If the rules take effect, unions will have a better chance of organizing workforces due to a more speedy election process. Also, employers will have a reduced ability to challenge who are eligible voters. The new rules would limit employers' ability to challenge a bargaining unit's appropriateness, and largely remove the Board from any involvement in a representation case until after an election is held. The new rules, combined with a recent Board decision, would practically eliminate an employer's ability to challenge a bargaining unit prior to an election.

The overall effect of these changes will be quicker elections, which will reduce the amount of time an employer has to communicate its position on unions to employees before they vote. Under the new rules, employees may be forced to vote without knowing what is at stake. Under the current rules, many elections involving contested legal issues are held six (6) weeks or more after a union election petition is filed. Until recently, there was a 38-day median time period between the filing and the election, with or without contested issues. Under the new rules, it will be possible for the Board to direct elections be held as soon as 10 to 20 days after a petition is filed, and employers would have no legal recourse.

Employers clearly will face an increased threat of unionization under the new rules. Because employers will have less time to educate their workforces once the new rules take effect in April 2012, communicating with employees and training supervisors are more important than ever to resist union organizing drives.

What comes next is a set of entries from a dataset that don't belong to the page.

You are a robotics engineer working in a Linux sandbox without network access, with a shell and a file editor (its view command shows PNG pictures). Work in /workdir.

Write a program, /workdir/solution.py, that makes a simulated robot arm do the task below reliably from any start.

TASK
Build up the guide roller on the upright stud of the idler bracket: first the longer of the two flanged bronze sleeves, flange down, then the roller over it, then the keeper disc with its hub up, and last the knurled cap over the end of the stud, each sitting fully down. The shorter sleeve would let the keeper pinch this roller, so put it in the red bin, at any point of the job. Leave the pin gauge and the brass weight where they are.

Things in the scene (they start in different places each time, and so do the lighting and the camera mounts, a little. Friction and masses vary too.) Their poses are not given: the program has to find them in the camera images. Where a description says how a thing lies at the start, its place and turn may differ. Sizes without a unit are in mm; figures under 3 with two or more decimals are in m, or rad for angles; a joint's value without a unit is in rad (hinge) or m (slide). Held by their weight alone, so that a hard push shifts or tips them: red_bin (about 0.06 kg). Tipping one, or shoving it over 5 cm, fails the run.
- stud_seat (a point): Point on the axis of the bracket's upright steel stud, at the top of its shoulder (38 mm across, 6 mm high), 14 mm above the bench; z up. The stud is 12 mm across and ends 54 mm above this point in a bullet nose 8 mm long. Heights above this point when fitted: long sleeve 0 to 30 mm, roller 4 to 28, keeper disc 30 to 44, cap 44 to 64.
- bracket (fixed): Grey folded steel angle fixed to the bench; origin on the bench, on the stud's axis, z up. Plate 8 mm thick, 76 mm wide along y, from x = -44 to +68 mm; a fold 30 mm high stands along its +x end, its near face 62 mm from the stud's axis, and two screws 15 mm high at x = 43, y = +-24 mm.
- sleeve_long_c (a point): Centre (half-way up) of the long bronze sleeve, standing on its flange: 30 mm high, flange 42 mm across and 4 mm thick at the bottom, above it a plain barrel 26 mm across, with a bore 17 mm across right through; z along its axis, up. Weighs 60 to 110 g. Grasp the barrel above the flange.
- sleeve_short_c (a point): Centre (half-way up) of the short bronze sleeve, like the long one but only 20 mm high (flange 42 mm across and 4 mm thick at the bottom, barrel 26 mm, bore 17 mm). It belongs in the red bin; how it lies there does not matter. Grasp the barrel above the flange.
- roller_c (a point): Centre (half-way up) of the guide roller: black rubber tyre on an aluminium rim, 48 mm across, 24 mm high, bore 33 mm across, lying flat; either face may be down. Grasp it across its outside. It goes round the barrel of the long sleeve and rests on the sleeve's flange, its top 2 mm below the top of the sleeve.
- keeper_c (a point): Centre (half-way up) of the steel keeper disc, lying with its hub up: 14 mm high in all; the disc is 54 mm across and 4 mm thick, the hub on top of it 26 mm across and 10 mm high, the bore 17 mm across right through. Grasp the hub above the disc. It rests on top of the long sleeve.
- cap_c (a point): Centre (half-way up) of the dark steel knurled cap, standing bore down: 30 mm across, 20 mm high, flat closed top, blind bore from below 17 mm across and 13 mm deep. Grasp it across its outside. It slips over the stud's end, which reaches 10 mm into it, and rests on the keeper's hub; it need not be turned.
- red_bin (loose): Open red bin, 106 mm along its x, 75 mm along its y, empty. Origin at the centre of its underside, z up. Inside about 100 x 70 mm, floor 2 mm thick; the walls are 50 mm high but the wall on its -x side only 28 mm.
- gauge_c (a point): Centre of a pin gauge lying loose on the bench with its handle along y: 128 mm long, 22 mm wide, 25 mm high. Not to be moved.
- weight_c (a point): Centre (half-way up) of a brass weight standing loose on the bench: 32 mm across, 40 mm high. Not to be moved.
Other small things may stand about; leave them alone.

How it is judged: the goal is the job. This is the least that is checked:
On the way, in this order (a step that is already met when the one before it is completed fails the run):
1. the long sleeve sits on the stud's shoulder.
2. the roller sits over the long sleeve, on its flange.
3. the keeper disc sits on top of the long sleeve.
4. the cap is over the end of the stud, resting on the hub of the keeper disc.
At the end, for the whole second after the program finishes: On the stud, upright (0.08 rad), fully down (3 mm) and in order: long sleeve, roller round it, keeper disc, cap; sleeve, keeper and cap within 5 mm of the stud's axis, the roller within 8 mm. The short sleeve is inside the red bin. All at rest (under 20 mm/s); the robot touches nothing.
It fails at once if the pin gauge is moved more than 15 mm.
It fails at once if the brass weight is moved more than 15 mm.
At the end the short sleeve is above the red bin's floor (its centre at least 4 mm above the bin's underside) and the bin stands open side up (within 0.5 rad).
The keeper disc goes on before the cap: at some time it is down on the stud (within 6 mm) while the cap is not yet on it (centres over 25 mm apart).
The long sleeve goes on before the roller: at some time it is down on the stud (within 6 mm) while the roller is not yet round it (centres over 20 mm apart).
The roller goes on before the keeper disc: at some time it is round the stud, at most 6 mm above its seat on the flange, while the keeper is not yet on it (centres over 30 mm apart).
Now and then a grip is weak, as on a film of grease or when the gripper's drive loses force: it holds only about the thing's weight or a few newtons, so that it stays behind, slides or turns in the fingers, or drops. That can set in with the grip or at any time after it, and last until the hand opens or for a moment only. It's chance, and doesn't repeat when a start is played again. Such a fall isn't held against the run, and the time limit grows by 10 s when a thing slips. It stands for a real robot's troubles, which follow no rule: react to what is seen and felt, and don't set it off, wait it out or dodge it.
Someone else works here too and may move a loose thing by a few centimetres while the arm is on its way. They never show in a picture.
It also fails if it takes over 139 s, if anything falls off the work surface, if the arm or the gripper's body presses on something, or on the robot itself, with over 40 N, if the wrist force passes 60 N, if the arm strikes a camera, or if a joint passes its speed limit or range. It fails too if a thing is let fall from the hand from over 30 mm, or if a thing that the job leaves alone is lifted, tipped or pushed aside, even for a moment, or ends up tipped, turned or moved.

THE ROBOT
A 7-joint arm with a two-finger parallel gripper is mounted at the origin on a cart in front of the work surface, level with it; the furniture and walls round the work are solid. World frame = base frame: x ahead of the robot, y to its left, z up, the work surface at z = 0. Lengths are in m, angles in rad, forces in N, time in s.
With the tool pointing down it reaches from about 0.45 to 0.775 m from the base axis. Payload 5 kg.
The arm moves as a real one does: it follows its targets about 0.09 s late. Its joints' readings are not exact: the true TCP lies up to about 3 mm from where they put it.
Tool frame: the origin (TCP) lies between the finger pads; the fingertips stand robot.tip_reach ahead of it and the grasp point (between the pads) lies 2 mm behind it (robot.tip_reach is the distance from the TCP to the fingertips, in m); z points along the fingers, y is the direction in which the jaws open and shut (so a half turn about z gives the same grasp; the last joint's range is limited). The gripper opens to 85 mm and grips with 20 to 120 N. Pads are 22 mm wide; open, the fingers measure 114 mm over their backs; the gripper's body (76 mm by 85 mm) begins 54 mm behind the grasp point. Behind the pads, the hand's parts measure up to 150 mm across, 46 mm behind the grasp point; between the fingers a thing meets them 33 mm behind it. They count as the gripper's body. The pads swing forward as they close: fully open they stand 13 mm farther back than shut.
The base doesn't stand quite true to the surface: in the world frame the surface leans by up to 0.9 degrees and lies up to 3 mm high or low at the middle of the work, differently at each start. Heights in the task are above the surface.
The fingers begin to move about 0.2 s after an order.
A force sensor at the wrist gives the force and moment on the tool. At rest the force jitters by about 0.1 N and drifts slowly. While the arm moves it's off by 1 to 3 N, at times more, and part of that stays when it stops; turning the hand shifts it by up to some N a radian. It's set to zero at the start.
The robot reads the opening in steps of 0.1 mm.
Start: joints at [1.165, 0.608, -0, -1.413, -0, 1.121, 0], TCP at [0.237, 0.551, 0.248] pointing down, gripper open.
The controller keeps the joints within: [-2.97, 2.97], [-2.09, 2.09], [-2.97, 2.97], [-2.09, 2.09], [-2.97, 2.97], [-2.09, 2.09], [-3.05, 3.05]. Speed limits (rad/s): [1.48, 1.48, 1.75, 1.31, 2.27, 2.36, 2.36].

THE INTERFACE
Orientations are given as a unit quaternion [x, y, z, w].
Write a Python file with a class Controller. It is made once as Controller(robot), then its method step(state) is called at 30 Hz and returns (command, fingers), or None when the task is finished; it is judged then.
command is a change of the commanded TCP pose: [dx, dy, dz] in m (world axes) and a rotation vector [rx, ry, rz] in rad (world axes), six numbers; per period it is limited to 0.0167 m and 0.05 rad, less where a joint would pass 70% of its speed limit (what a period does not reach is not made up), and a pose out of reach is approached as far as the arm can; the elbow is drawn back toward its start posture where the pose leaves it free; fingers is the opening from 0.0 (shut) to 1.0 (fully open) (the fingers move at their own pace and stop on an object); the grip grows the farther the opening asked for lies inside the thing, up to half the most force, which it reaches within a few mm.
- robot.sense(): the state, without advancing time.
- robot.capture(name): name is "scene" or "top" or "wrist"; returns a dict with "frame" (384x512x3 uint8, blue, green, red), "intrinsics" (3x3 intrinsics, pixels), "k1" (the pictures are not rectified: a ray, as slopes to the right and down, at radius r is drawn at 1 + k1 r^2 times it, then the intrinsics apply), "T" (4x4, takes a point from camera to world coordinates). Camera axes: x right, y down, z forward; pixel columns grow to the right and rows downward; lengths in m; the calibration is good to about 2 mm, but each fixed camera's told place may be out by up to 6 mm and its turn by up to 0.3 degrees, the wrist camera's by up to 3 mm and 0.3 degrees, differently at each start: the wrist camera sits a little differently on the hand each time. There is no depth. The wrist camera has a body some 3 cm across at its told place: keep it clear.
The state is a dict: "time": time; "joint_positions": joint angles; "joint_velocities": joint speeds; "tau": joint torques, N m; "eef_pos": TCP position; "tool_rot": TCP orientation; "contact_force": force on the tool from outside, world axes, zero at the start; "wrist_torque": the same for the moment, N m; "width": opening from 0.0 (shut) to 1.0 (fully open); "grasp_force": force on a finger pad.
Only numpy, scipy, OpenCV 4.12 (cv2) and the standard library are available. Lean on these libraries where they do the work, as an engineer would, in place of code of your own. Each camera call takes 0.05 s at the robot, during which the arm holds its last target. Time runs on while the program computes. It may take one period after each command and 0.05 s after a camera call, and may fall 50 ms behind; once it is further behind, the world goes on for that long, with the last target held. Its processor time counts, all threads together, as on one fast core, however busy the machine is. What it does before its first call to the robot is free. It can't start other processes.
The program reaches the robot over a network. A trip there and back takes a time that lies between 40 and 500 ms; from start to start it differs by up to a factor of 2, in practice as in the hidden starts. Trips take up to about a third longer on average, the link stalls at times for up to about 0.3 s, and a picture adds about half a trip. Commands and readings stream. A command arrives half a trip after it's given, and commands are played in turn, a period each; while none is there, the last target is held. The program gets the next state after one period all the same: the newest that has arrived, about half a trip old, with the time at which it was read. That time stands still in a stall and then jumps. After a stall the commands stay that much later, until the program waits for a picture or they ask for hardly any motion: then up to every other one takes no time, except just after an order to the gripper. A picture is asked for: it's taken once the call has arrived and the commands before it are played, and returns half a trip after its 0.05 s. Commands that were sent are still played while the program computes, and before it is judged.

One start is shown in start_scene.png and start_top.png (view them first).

2. NLRB Poster Requirement Delayed

On December 23, 2011, the NLRB announced that it is postponing the effective date of its new requirement that virtually all employers post a notice to employees informing them of their rights under the National Labor Relations Act (NLRA), including the right to unionize. The effective date has been moved to April 30, 2012, which should be sufficient time for a pending lawsuit challenging the new poster requirement to be resolved by a court.

3. New NLRB Appointments

On January 4, 2012, President Obama announced the appointment of three (3) new members to the NLRB. He is doing so using "recess appointments", which are proper only when the U.S. Senate is not in session. Obama is appointing two Democrats, Sharon Block and Richard Griffin, and one Republican, Terence Flynn, to the Board.

Sharon Block is currently a Deputy Assistant Secretary for Congressional Affairs at the U.S. Department of Labor. From 2006 to 2009, she was Senior Labor and Employment Counsel for the Senate Committee on Health, Education, Labor, and Pensions (HELP), where she worked for the late Senator Edward M. Kennedy. Richard Griffin is currently the General Counsel of the International Union of Operating Engineers (IUOE). He also serves on the board of directors for the AFL-CIO Lawyers Coordinating Committee. Terence Flynn is currently Chief Counsel to NLRB Board Member Brian Hayes.

U.S. Senator Mike Enzi, the ranking Republican member of the Senate HELP Committee, issued a statement criticizing the appointments shortly after the President announced them, noting that the Senate only had one day to consider the nominations of Block and Griffin before it adjourned on December 16, 2011, and that neither had gone through the vetting process. The legality of the appointments is in question, because there is a dispute about whether the Senate was actually in recess when the appointments were made. The U.S. Constitution requires that the Senate actually be in recess before the President may make recess appointments.

Whether the President's recess appointments are legitimate will be decided as Board decisions are appealed and litigated through the federal court system. Republicans kept the Congress in a pro forma session, gaveling in for a few minutes of official business every three days. That is a tactic that was used by Democrats during the Bush administration to block recess appointments. Additionally, President Obama's own Justice Department argued before the Supreme Court in 2010 that Congress was not in recess unless it was absent for more than three days.